To many, this sounds like a modest, humane proposal. What could be wrong with requiring that everyone enjoy the benefit of health insurance?

Lots.

Proponents of the individual mandate often argue that it is akin to the requirement that you buy insurance to drive a car. But all that is required for driving is liability insurance covering injury to others and damage to their cars. You are not required to insure against injury or damage to your car or yourself. The equivalent for health insurance would be to force you to buy coverage only for the harm that you might cause to others accidentally, by giving them chickenpox, for example.

More fundamentally, you don’t even have to buy car insurance if you choose not to drive. The equivalent for health would be what, exactly? You wouldn’t have to buy health insurance if you chose not to what? Not to live? Would you need insurance to get a license to live? Could it be revoked?

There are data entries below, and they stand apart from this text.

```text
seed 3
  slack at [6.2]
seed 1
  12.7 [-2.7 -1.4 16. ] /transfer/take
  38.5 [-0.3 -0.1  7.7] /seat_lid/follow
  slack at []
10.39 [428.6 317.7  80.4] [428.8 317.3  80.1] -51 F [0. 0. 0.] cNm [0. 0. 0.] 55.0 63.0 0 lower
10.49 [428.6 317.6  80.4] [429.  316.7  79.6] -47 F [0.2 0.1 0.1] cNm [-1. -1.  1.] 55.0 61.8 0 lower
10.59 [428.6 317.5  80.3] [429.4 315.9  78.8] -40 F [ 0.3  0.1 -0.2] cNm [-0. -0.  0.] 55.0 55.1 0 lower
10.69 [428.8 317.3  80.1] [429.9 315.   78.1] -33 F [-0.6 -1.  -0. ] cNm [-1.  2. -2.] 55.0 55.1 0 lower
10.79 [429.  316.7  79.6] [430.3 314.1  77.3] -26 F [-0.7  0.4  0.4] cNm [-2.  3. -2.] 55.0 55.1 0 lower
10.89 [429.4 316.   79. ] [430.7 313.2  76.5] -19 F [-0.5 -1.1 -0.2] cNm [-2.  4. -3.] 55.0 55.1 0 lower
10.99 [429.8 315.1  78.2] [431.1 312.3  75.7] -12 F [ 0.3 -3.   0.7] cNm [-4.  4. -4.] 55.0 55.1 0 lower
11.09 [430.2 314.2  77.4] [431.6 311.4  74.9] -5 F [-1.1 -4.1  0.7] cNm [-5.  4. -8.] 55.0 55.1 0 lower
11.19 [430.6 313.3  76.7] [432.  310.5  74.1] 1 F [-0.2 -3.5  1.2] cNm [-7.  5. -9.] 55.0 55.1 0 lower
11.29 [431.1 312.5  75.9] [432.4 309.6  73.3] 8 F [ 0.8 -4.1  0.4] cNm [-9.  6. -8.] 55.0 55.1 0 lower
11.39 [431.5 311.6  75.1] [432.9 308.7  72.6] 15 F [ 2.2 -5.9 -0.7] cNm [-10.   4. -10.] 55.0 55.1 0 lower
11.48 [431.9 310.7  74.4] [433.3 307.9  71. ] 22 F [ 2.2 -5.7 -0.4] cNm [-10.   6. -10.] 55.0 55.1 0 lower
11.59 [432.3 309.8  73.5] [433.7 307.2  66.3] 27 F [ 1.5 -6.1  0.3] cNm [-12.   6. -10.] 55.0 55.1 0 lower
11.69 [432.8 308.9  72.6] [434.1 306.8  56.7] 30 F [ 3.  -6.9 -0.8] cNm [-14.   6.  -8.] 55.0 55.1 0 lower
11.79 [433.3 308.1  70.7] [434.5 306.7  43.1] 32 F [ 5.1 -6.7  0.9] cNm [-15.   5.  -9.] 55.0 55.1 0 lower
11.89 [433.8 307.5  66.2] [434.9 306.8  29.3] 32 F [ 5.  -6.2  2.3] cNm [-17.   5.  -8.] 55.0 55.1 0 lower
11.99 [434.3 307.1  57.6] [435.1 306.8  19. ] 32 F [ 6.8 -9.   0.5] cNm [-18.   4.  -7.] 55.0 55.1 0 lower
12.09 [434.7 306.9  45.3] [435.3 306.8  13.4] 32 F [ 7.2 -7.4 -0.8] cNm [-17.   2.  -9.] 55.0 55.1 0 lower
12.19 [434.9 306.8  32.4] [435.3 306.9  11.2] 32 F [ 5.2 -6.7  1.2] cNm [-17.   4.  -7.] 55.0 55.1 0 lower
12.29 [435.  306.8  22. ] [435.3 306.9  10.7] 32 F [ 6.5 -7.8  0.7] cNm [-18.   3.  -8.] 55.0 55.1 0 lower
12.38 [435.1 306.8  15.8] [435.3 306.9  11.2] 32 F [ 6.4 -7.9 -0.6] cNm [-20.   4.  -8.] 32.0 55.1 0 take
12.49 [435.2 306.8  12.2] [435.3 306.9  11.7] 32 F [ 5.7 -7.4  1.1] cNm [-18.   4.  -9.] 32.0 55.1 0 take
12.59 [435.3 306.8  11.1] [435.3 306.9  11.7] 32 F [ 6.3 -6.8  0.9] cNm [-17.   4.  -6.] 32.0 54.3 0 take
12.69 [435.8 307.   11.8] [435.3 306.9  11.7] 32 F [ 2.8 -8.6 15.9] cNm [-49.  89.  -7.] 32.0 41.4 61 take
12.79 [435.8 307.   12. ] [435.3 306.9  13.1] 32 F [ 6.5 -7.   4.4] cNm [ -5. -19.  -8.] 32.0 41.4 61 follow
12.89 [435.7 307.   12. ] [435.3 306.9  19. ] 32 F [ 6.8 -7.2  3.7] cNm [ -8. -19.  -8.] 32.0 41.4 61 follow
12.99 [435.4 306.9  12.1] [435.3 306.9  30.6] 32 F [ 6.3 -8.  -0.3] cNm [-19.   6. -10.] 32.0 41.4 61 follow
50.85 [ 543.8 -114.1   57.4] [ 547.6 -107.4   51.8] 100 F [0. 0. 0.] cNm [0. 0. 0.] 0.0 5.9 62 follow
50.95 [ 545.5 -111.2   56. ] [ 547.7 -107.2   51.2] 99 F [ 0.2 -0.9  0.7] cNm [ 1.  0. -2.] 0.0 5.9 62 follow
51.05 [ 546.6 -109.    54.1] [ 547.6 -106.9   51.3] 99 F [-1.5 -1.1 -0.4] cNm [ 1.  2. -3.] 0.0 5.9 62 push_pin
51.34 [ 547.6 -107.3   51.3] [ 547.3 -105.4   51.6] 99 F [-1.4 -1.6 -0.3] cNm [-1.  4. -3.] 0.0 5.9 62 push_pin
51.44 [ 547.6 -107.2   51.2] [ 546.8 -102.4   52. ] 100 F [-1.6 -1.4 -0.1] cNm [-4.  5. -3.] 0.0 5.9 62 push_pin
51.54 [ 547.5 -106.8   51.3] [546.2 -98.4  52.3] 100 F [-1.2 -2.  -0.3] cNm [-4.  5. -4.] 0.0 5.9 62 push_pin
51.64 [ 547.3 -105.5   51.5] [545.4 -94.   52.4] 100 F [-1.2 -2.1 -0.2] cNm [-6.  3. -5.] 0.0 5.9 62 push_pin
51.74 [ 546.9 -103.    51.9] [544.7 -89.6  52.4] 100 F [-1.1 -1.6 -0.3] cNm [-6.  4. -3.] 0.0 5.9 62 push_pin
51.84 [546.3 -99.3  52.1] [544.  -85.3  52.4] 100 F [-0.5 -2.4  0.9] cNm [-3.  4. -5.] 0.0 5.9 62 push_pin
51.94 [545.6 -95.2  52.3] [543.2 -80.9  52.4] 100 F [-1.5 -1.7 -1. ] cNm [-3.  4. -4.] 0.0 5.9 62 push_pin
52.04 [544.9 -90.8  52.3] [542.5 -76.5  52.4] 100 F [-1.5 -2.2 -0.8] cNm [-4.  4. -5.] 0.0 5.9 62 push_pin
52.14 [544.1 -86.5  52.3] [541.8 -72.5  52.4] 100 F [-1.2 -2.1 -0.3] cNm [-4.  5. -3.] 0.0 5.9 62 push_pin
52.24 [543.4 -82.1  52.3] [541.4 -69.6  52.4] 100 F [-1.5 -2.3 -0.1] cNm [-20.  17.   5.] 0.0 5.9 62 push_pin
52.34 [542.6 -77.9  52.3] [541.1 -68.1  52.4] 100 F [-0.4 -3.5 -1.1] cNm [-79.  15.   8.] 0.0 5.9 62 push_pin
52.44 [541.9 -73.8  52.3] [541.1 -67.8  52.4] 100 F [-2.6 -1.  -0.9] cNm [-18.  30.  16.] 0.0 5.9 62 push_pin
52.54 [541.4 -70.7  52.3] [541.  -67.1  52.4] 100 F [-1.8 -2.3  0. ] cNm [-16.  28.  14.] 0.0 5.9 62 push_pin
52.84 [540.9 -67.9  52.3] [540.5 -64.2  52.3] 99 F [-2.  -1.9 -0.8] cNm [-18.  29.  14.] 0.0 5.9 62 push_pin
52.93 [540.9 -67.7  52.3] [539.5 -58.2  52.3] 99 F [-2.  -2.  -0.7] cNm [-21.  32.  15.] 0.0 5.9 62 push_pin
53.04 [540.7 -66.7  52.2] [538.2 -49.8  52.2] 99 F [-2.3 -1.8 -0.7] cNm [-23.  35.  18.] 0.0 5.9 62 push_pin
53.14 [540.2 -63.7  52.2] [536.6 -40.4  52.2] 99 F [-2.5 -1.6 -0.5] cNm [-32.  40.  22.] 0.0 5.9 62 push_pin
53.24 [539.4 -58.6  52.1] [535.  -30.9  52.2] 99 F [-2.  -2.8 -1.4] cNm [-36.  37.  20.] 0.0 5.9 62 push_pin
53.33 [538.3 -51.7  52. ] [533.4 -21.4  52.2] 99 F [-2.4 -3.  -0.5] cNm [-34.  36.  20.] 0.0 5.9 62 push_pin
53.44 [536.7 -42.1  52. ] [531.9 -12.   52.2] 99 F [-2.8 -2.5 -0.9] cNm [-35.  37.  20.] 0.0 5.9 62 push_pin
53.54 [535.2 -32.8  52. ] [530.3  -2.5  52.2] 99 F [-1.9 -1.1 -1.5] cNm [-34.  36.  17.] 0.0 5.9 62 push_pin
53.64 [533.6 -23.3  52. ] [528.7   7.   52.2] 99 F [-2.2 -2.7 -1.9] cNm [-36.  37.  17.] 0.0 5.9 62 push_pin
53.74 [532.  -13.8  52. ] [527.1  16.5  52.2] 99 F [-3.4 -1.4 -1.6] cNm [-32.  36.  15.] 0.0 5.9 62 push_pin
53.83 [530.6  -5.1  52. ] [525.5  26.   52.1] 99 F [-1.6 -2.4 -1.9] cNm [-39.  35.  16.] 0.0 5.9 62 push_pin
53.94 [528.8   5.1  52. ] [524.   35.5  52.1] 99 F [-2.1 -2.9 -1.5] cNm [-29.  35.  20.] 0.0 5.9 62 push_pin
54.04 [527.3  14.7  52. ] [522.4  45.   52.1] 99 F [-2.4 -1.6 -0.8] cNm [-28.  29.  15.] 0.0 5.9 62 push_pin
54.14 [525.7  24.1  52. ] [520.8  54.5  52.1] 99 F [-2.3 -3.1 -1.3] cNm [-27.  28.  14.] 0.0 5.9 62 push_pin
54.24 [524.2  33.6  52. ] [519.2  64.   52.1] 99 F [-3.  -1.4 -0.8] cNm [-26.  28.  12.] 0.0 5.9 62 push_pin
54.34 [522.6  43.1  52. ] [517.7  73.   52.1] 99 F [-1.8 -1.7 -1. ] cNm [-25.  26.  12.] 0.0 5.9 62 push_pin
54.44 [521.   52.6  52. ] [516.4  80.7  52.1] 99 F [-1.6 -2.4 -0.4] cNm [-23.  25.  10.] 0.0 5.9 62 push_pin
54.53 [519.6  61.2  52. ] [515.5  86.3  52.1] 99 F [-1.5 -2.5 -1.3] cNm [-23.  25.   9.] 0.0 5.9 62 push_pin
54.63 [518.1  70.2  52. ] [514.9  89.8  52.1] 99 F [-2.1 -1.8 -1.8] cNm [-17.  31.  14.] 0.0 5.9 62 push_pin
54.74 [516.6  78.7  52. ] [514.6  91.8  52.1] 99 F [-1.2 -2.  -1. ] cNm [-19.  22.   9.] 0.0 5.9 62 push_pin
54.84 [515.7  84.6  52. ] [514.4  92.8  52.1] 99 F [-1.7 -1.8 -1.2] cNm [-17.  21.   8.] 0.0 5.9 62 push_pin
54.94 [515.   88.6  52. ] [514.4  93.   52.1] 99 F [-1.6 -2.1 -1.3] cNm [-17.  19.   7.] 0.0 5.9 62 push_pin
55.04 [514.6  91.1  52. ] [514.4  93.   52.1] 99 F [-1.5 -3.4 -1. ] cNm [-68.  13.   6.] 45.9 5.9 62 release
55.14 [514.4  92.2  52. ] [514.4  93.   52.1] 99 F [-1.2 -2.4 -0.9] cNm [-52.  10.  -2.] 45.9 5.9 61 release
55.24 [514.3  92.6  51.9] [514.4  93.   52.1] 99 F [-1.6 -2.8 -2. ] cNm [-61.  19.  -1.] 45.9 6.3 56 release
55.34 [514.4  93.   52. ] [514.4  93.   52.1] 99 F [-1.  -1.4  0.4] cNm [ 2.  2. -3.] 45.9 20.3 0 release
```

(You stand at the cash register of your shop. A burly man in a fedora and a double-breasted suit walks in and offers to sell you insurance. “Insurance against what?” you ask. “Like if something bad should happen,” he says, smiling. “I don’t want any insurance,” you say. “Sorry pal, you got no choice. It’s like a mandate,” he chuckles. “What’s that mean?” As he leans across the counter his smile is replaced by a cold look. “It means you gotta pay. Everybody pays. We’re all in this together.” You shudder.)

But let’s step back for a minute. Why is the government so keen to force people to buy health insurance in the first place? And Why must people be forced to buy something that seems so obviously good for them? Is the government more concerned about their health than they are? The answer to these questions lies in the actuarial tables, community rating, and proposed progressive pricing system.

To illustrate, let us examine the case of a hypothetical citizen: Doug. Doug is 60 years old. He is retired. He is a non- smoker and moderate drinker. He exercises regularly. He is in good shape. After 40 years of hard work and frugal spending, Doug has paid for his home, has no debt, and has a few million dollars spread among various assets. Doug has carefully examined the cost of health insurance available to him and has chosen to self-insure, which is to say, if he gets sick, he’ll pay the bills himself.

Doug made this decision because the health insurance policies available to him have lifetime caps smaller than what he could comfortably pay on his own and because the premiums he would have to pay for the coverage are based on the risk of a group of people who are far less healthy than he. In short, Doug decided that the available health insurance was, for him, a bad deal.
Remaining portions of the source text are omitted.